Comparing clinical outcomes between treatments using observational databases like EHRs or claims data, especially when studying new users and needing to adjust for many confounders in a standardized way.

Avoid when

When data is not available in or cannot be mapped to the OMOP CDM, when studying prevalent users of treatments, or when unmeasured confounding is likely to dominate results.

Inputs

Observational health data mapped to the OMOP Common Data Model, treatment and outcome definitions, study design parameters (e.g., time-at-risk, covariates), and database connection details.

Outputs

Propensity scores, adjusted cohort sets (via matching/weighting), covariate balance diagnostics, and effect estimates (e.g., hazard ratios, incidence rate ratios) with confidence intervals and p-values.

How it works

CohortMethod is an R package designed to conduct new-user cohort studies in observational databases structured under the OMOP Common Data Model.
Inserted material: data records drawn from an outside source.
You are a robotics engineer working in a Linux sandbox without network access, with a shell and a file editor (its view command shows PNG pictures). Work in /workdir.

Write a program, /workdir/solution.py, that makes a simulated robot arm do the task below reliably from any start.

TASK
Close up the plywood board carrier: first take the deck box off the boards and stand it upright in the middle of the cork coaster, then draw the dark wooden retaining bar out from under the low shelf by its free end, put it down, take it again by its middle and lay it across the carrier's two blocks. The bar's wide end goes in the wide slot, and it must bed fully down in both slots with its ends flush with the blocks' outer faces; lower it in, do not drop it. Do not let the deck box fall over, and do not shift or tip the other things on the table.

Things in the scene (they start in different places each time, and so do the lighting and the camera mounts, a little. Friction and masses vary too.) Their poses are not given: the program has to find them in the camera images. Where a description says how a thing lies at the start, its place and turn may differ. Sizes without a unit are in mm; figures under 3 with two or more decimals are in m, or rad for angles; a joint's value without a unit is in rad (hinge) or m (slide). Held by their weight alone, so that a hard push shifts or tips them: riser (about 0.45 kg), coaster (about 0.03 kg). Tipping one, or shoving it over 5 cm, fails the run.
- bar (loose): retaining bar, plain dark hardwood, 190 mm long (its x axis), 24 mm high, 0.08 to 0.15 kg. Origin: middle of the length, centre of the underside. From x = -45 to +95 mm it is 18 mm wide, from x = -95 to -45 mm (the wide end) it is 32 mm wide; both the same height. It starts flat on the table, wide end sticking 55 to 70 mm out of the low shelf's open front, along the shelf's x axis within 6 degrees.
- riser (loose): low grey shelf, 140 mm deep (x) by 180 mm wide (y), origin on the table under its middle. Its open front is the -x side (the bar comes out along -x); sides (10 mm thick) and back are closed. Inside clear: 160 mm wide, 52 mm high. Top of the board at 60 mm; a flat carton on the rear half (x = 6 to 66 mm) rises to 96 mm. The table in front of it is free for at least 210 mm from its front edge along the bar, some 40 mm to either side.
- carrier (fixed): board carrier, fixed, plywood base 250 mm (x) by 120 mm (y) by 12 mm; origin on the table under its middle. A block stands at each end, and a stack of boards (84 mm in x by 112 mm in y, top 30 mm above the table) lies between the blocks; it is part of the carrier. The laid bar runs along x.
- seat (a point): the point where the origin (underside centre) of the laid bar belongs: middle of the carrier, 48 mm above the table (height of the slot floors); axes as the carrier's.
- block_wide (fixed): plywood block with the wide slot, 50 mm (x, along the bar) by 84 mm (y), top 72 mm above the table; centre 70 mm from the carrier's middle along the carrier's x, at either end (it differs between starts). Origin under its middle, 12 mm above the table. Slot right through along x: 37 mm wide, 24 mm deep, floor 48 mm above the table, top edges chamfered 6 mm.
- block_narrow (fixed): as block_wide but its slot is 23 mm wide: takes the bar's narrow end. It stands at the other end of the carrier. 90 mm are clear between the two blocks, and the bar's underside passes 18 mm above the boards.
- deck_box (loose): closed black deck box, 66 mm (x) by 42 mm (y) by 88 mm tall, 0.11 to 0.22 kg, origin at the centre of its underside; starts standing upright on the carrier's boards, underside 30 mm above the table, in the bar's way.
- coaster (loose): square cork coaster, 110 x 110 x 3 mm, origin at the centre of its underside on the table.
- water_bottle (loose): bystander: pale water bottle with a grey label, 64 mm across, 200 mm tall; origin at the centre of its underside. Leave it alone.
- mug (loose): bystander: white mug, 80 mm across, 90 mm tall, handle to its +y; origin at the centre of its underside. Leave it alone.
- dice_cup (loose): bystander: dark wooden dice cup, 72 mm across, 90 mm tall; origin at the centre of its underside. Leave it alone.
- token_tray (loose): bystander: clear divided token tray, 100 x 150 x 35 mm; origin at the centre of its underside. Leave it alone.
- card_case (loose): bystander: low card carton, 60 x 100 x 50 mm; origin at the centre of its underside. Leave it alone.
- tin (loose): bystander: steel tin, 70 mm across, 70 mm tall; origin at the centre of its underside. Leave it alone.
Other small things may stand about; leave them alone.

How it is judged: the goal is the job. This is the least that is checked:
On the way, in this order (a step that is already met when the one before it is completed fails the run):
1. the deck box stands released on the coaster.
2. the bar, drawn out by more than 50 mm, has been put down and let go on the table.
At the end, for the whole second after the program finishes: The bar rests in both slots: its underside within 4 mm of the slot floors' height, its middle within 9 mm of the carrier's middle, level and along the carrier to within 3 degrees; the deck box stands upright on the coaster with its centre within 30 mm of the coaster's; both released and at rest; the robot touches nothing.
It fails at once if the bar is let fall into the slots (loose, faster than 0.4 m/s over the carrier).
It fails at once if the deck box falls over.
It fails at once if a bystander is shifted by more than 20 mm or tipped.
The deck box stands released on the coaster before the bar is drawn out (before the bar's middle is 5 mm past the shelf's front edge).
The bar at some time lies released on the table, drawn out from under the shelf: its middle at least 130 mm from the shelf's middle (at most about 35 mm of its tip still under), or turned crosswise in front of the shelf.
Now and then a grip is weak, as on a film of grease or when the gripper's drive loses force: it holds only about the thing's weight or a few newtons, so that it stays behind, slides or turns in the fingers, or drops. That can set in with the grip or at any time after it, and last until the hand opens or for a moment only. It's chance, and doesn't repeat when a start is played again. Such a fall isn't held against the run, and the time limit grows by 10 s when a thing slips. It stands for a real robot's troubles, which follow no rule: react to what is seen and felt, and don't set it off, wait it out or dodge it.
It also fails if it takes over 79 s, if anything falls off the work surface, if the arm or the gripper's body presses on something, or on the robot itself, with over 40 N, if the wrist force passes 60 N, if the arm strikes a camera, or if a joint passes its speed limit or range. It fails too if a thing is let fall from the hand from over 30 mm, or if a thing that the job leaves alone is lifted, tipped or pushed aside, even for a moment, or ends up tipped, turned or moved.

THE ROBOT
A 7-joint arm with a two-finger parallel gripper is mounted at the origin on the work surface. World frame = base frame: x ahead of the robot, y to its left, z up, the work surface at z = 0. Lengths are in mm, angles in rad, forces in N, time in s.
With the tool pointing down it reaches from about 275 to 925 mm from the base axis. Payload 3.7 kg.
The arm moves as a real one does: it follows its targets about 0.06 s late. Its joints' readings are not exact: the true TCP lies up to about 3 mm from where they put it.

It extracts patient-level data, constructs propensity scores using large-scale regularized regression with thousands of covariates (e.g., drugs, diagnoses, procedures, demographics), and supports adjustment via matching, stratification, trimming, or weighting. Outcome models include conditional logistic, Poisson, and Cox regression. The package includes diagnostic tools for assessing covariate balance and propensity score distributions, with core functions implemented in C++ for performance. It requires R ≥ 4.0.0 and Java.

Project
EHDEN
Funding
IMI
Project status
Completed 2024
HTA domains
Clinical Effectiveness
Technology
Non-specific
Assumptions
Patients are new users of the treatment, exposure periods are well-defined, outcomes are accurately recorded, and sufficient data exists to model confounders; assumes no unmeasured confounding after adjustment.
Strengths
Uses comprehensive covariate sets from standardized data models, supports robust confounding adjustment, includes diagnostic tools for balance assessment, scalable to large datasets, and interoperable with the OHDSI analytics ecosystem.
Limitations
Requires data to be transformed into the OMOP CDM format, limited to new-user designs, assumes correct specification of propensity and outcome models, and cannot account for unmeasured confounders.